As the question says, how the Inversion is defined .

In a permutation $a_1 ... a_n$, of n distinct integers, an inversion is a pair $(a_i, a_j)$ such that $i < j$ and $a_i > a_j$.

• One important thing to see is Difference between swap and Inversions.
• Swapping is done explicitly by the programmer, hence a explicit feature whereas, Inversion is an implicit feature which is defined in the input .

Ex :- Take the input => $\left \{ 0,1,9,8,10,7,6,11 \right \}$

How many Inversions here : $\left \{ 9,8 \right \}$ , $\left \{ 9,7 \right \}$ , $\left \{ 9,6 \right \}$ ,$\left \{ 8,7 \right \}$ , $\left \{ 8,6 \right \}$ ,  $\left \{ 10,7 \right \}$ and $\left \{ 10,6 \right \}$. Hence, it is an implicit feature of the input and not any explicit operation done (Swap) .

Actual Time complexity of Insertion Sort is defined as $\Theta \left ( N + f(N) \right )$, where $f\left ( N \right )$ is the total number of Inversions .

Ex :- Again take the input => $\left \{ 0,6,7,8,9,10,1 \right \}$

Here, how many comparisons will be there to place $1$ in the right place ?

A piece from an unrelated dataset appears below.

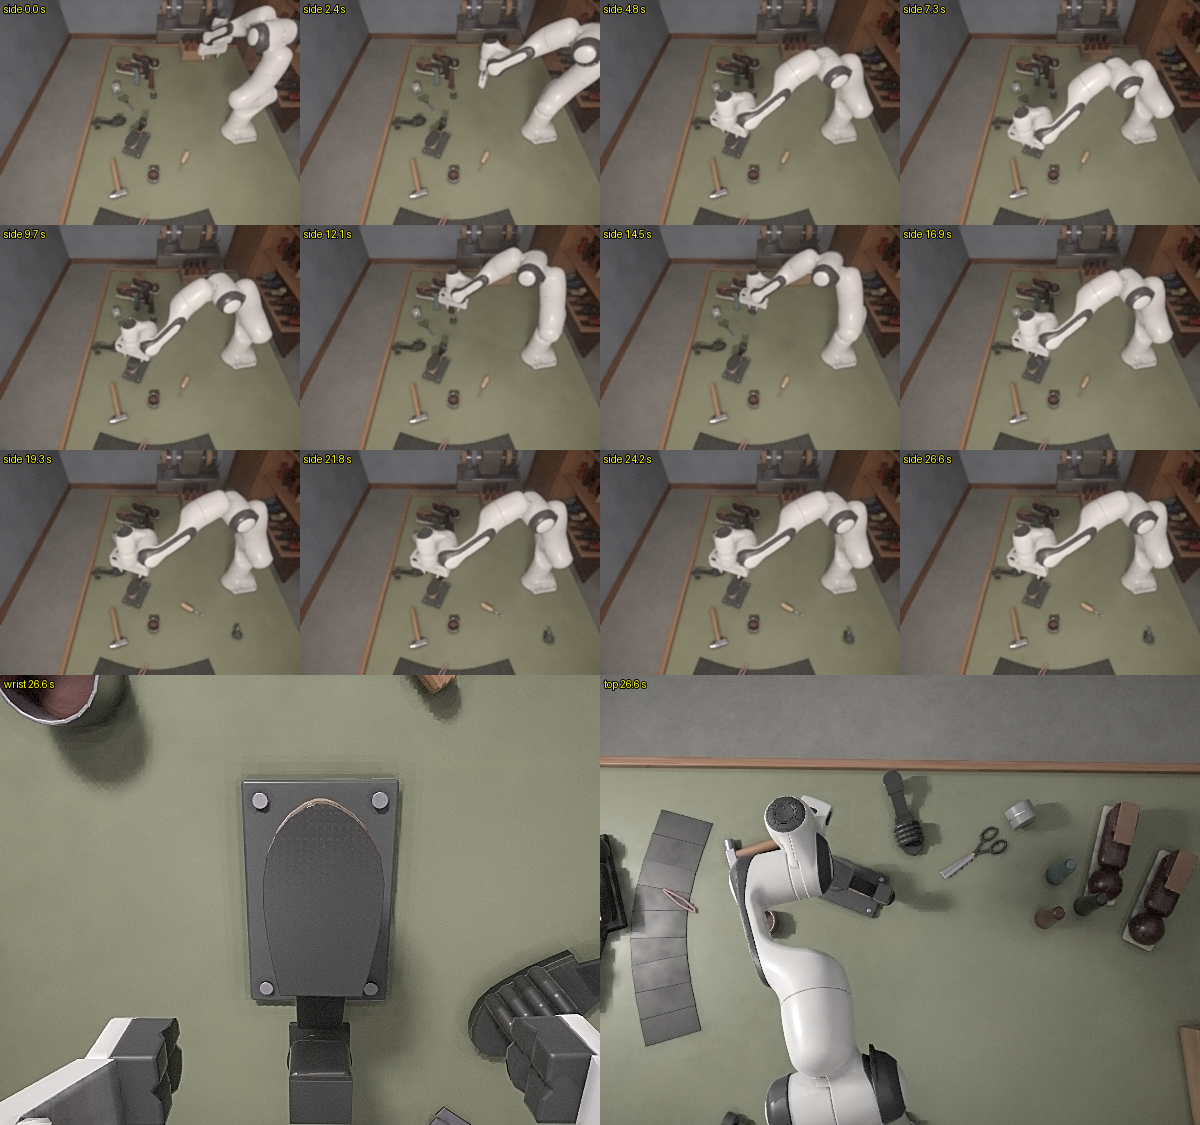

• First of all, $1$ is compared with $10$ - Returns True as it is smaller than $10$.
• Then, with $9$ - again True.
• Similar, happens with $6,7,8$ - All return True .

Hence, There $5$ comparisons were the Inversions and $1$ more comparison will be there, in which outer while loop fails .

For, placing $1$ in the right place $6$ comparisons are there .

Hence, Total Comparisons in the Insertion sort will be :- Total number of elements for which our while loop fails + Total number of inversions in the input

• Total number of elements for which our while loop fails :- Suppose the input $\left \{ 0,6,7,8,9,10,1 \right \}$. Here, first $0$ will be kept as it is and one while loop fail comparison for each element, hence total comparisons like this :- $\left ( N-1 \right )=O\left ( N \right )$ comparisons.
• Total number of inversions in the input :- Best Case : $0$ and in the Worst Case : $\frac{N\left ( N-1 \right )}{2} = O\left ( N^{2} \right )$

Total Time complexity of insertion sort : $\Theta (N+f(N))$

It is given here that atmost $N$ inversions are there, so we get the best Time complexity :- $\Theta (N+f(N)) = \Theta (N + N) = \Theta (N)$ .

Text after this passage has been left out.